Leonhard Pfunds emotionale Achterbahnfahrt durch seine erste Weltcup-Saison
Dora CichoriusLeonhard Pfunds emotionale Achterbahnfahrt durch seine erste Weltcup-Saison
Leonhard Pfund, Biathlet aus Bad Tölz, hat seine erste vollständige Weltcup-Saison mit Höhen und Tiefen abgeschlossen. Der 25-Jährige feierte seinen ersten Sieg im IBU-Cup sowie eine Silbermedaille bei den Europameisterschaften. Trotz dieser Erfolge beschrieb er die anspruchsvolle Saison als eine Achterbahnfahrt der Emotionen.
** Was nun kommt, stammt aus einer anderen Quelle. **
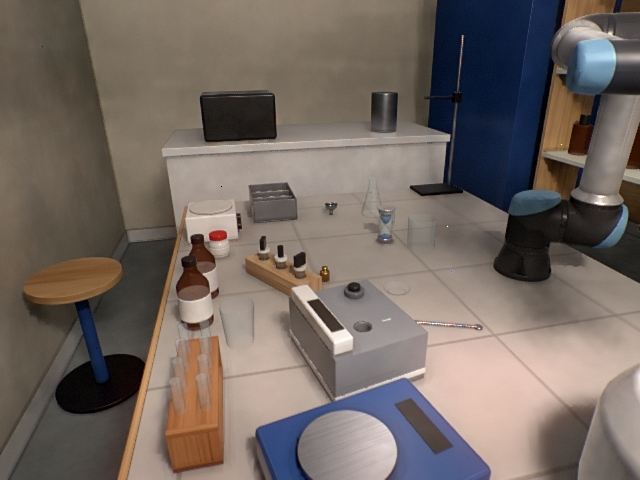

Pfunds Debüt im Weltcup stellte ihn sowohl körperlich als auch mental auf die Probe. Der dicht gedrängte Wettkampfkalender ließ kaum Zeit zur Erholung, und er gab offen zu, mit Selbstzweifeln gekämpft zu haben, als seine Leistungen nachließen. Dennoch gab es Lichtblicke: der erste Sieg im IBU-Cup und die EM-Silbermedaille ragten heraus.
Optimistisch blickt Pfund in die Zukunft des deutschen Biathlons. Er verweist auf eine neue Generation motivierter Athleten, die bereitsteht, und betont, dass die besten Tage des Sports in Deutschland noch bevorstehen. Entschlossen, Skeptiker zum Schweigen zu bringen, konzentriert er sich bereits auf die nächste Saison – mit dem Ziel, seine Fortschritte auszubauen und den wachsenden Erwartungen gerecht zu werden.
Mit Blick nach vorn will Pfund seine Fähigkeiten verfeinern und an seine Grenzen gehen. Sein Vertrauen in den deutschen Nachwuchs deutet auf einen möglichen Aufschwung der Sportart hin. Die kommenden Jahre werden zeigen, ob sein Glaube – und seine eigenen Leistungen – den deutschen Biathlon wieder an die Spitze führen können.